Her eyes filled with tears. “It was awful.”
He gathered her into his arms and held her close, not knowing what to say. The thought of Megan’s being left at the altar made his stomach contract into painful knots. He stroked her silky red hair and rested his chin against her head. He wanted to ask her to marry him. He wanted to ask her to come live in his little cottage, where he could keep her safe and secure and loved, but he was afraid of committing the very crime he wanted to prevent. He was afraid he’d hurt her. He wasn’t going to make a very good husband for the next two years.

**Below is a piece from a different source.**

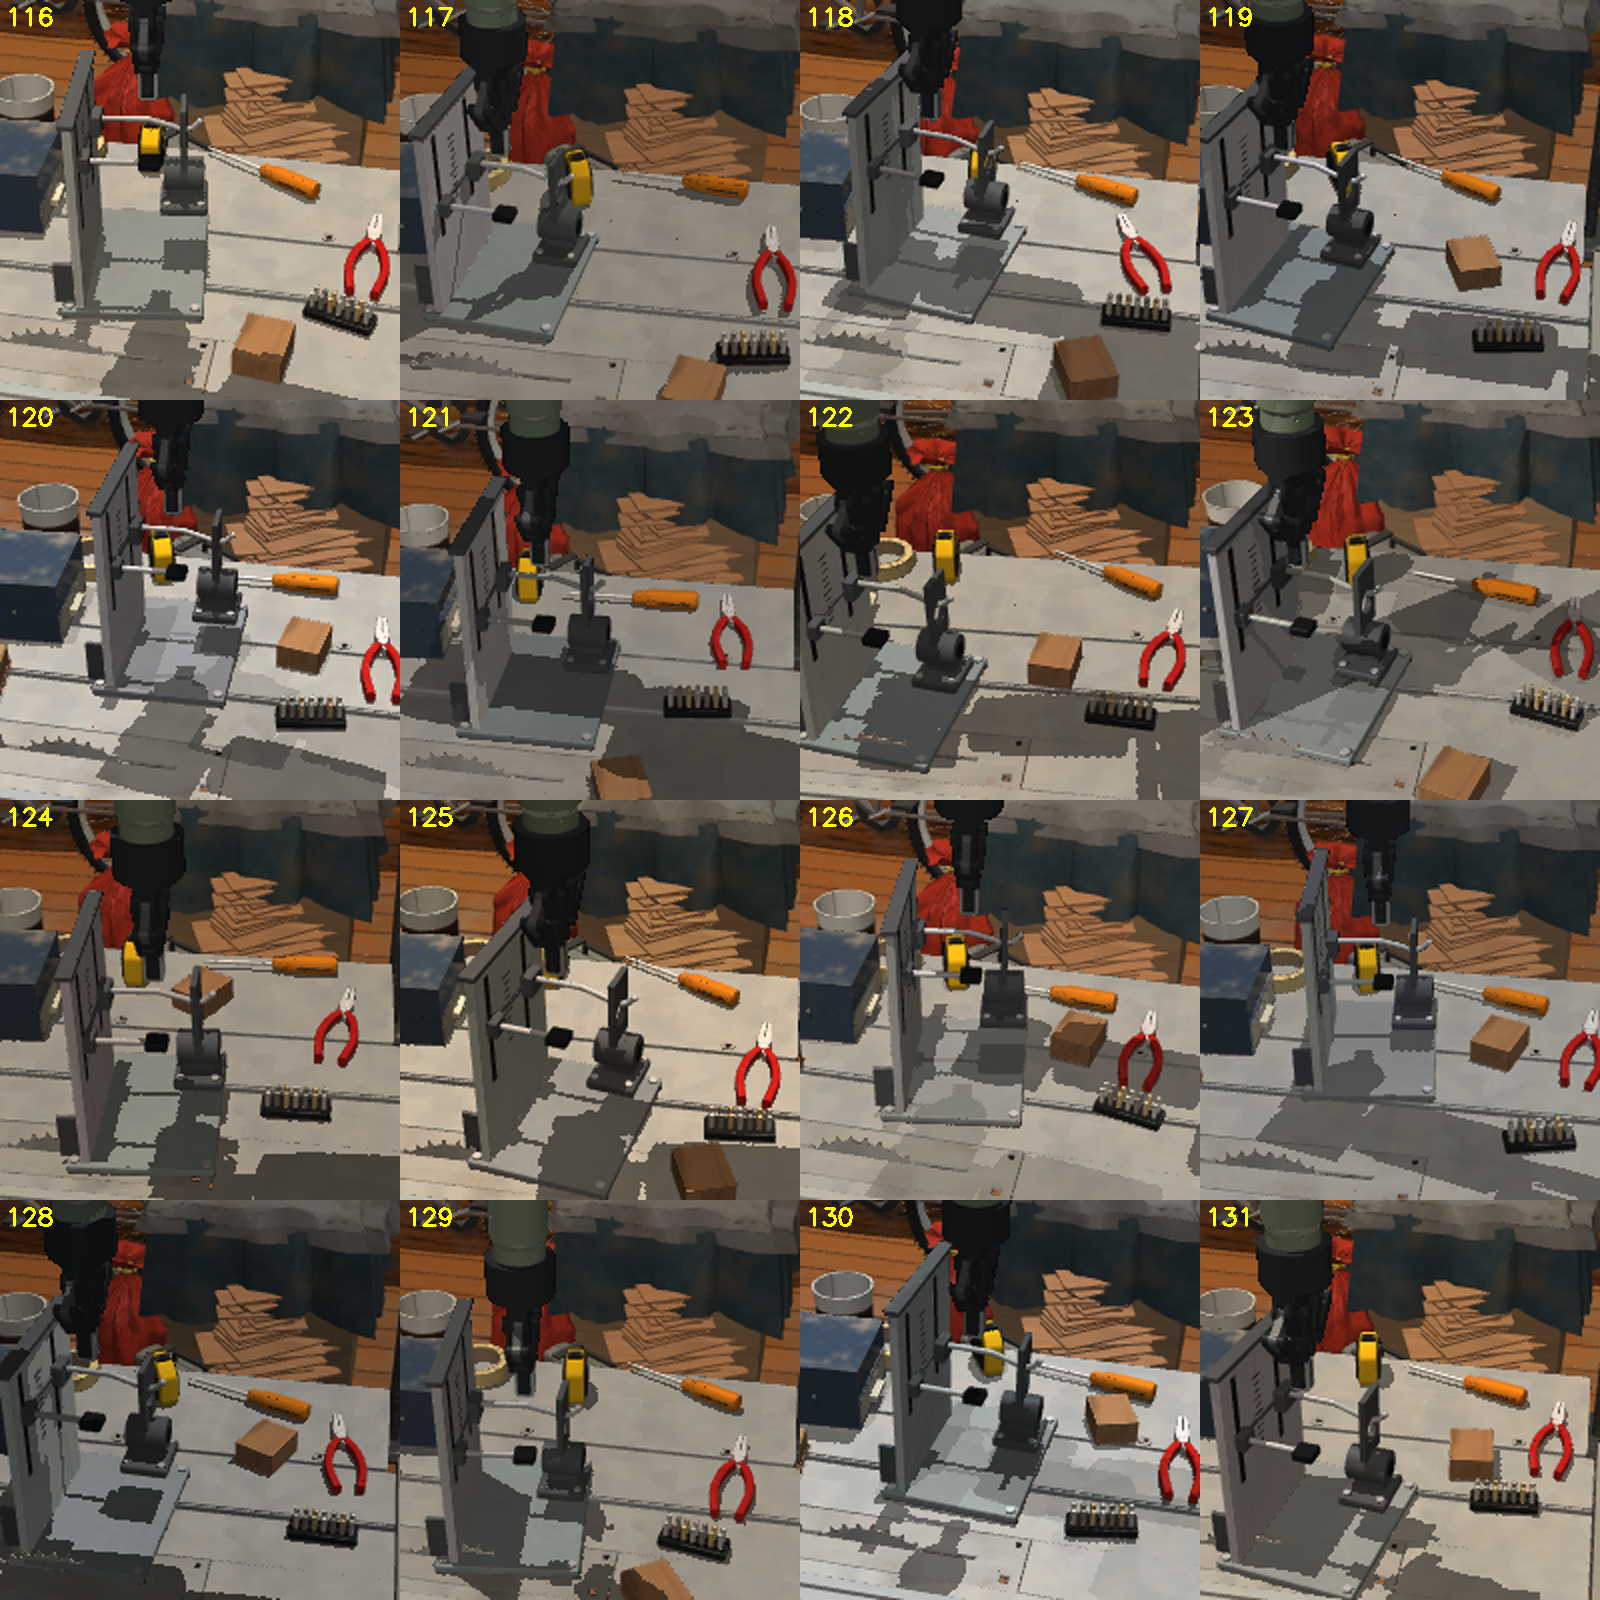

What were the alternatives? Break off with her? He’d sooner chop off an arm or a leg. A prolonged engagement? If things didn’t work out it would be the third time she’d had to give back a ring. He couldn’t do that to her. Live together? Nope. He was a pediatrician in a small town. He had to set an example. They could be friends. They could have a long, old fashioned courtship. He sighed. They were way past courtship. “Oh, hell.”
She snuggled into him. “Don’t worry about Dave. I’m fine now. It all worked out for the best.”
“Damn right. If you’d married Dave, I’d have to eat all those turkey leftovers by myself.”
Megan pulled away. She slid her hand into his and started down Duke of Gloucester Street. He was a slippery one, she thought. He was a master at extricating himself from tender moments. They’d talked about her past, but they hadn’t talked about his. She was beginning to wonder how many women Patrick Hunter had left at the altar.
“You ever been engaged?”
“Nope.”
A horrible possibility flashed through her mind. “You ever been married?”
“No.”
“Why not?”
He shrugged. “No time. No money.” He squeezed her hand. “No Megan.”
“Hmmm.”
“There’s that ‘hmmm’ again. Am I in trouble?”